К ней снова стало возвращаться ее тело - она ощущала его изнутри, перехваченным в горле, животе и ногах тугими железными кольцами. Но ноги уже освободили, наскоро смыв с них кровь, а горло не отпускало. Она горлом чувствовала себя непрочной и пустой, в горле душа ощущала: женщина - сосуд скудельный, из праха и тлена, из земли и пыли, почему-то испугалась она, что после избавления от медицинских скреп не сможет жить, распадется на отдельные части. Больше ее уже никто и никогда не соберет.
Она засмеялась, и кукла приоткрыла глаза. Тише-тише, велели ей, и положили рядом человеческое тельце. Оно лежало на ее груди неподвижно и неумело, совсем ничего не могло - даже сосать. Да и что, когда молока нет, оно еще не прибыло, прибудет на второй или третий день, все скоро прибудет, успокоили ее.
Они лежали рядом, вместе, один для другого, единый сосуд из крови, кожи, костей, нервов, жизни, воли, покоя, сосуд, полный благодати, мирром наполненный - отныне и вовеки, мать и дитя.

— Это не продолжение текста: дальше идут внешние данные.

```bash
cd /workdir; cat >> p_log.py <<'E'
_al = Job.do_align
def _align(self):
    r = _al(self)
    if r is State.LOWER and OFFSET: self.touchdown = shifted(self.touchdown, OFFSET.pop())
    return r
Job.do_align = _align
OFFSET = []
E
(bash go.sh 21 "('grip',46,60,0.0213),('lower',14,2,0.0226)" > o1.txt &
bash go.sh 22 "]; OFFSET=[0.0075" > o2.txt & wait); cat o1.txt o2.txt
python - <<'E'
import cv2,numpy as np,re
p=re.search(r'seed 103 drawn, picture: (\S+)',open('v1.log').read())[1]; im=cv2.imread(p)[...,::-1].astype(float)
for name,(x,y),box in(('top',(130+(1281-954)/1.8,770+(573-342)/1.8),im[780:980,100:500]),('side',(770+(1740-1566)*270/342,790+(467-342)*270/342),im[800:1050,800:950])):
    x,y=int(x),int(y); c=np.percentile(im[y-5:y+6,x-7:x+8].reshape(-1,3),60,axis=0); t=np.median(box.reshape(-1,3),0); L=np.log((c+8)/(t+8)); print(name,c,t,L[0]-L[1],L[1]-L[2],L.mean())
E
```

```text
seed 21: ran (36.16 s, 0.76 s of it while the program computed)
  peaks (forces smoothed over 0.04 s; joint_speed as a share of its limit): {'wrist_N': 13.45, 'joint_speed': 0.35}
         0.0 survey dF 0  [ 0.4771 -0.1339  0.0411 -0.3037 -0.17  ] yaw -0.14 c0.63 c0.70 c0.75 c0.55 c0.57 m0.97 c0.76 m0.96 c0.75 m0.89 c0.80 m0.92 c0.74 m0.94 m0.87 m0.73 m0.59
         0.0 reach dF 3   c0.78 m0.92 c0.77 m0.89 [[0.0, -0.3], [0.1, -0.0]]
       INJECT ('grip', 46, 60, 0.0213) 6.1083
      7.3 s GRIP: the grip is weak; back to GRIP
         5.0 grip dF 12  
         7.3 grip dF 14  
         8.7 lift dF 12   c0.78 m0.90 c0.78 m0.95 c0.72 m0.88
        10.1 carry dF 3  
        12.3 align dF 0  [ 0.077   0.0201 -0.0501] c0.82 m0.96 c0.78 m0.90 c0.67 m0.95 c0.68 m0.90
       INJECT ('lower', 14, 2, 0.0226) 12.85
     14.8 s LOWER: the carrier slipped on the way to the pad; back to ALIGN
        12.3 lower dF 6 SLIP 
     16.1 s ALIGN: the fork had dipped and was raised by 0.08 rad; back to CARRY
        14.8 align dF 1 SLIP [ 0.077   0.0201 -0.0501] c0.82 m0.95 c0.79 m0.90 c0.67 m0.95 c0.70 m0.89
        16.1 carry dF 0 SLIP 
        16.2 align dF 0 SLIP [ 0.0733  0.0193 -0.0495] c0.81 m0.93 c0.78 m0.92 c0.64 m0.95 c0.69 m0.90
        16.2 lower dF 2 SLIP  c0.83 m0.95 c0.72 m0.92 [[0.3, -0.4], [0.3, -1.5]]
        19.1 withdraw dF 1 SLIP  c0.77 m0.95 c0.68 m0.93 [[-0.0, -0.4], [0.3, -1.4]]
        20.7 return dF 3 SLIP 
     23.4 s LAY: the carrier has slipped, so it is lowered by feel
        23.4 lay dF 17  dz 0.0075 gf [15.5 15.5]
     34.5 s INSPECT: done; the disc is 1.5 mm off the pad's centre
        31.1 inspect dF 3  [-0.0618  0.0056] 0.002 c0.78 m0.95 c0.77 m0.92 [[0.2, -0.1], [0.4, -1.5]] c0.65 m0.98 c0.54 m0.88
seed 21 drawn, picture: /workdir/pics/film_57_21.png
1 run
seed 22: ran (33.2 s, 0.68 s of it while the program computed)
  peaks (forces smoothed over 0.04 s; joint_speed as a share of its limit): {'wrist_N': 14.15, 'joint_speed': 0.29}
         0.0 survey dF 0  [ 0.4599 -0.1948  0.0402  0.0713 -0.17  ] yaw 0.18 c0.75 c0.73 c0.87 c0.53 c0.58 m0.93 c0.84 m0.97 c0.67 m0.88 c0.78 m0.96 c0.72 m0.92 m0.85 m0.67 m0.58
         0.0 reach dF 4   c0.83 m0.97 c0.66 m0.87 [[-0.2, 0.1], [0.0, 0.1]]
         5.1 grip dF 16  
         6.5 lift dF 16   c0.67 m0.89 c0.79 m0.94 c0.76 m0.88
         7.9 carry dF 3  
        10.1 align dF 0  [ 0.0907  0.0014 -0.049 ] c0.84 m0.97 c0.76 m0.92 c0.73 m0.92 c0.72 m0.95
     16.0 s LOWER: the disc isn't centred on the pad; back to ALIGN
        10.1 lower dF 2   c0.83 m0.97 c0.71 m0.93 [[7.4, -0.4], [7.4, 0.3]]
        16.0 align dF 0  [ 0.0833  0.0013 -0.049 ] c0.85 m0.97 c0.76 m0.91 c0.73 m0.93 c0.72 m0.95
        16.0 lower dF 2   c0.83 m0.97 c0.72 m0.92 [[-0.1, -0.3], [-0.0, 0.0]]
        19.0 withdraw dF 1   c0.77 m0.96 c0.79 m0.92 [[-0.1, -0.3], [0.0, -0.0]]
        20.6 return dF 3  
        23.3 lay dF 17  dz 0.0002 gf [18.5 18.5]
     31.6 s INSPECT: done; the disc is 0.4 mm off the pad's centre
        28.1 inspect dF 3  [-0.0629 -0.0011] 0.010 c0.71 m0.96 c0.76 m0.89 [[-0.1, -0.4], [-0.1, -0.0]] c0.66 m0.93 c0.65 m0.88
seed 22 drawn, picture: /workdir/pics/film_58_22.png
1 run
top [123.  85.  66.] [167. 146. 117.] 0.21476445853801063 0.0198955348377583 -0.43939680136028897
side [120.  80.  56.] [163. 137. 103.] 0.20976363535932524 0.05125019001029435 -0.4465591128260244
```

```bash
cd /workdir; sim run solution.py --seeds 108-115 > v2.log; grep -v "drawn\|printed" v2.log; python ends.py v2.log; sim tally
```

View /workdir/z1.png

"Жена твоя, как плодовитая лоза в доме твоем; сыновья твои, как масличные ветви, вокруг трапезы твоей..." (Пс. 127 3).
Вова протянул руку к младенцу.
- Как тебя зовут?
Младенец молчал, смотрел мимо, покачивались синие занавесочки глаз.
В комнату, пахнущую материнским молоком и выглаженными пеленками, вошла женщина.
Она увидела - над кроваткой наклоняется мужчина в темной куртке. Большой рюкзак у ног. Господи!
Застыв на пороге, она стала медленно оседать на пол.
...Таким образом, дорогой Г.П., вы поняли, что мой ребенок был пола мужеского, с глазками, задернутыми синими занавесочками, и довольно-таки смугленький - их там, оказывается, кварцуют.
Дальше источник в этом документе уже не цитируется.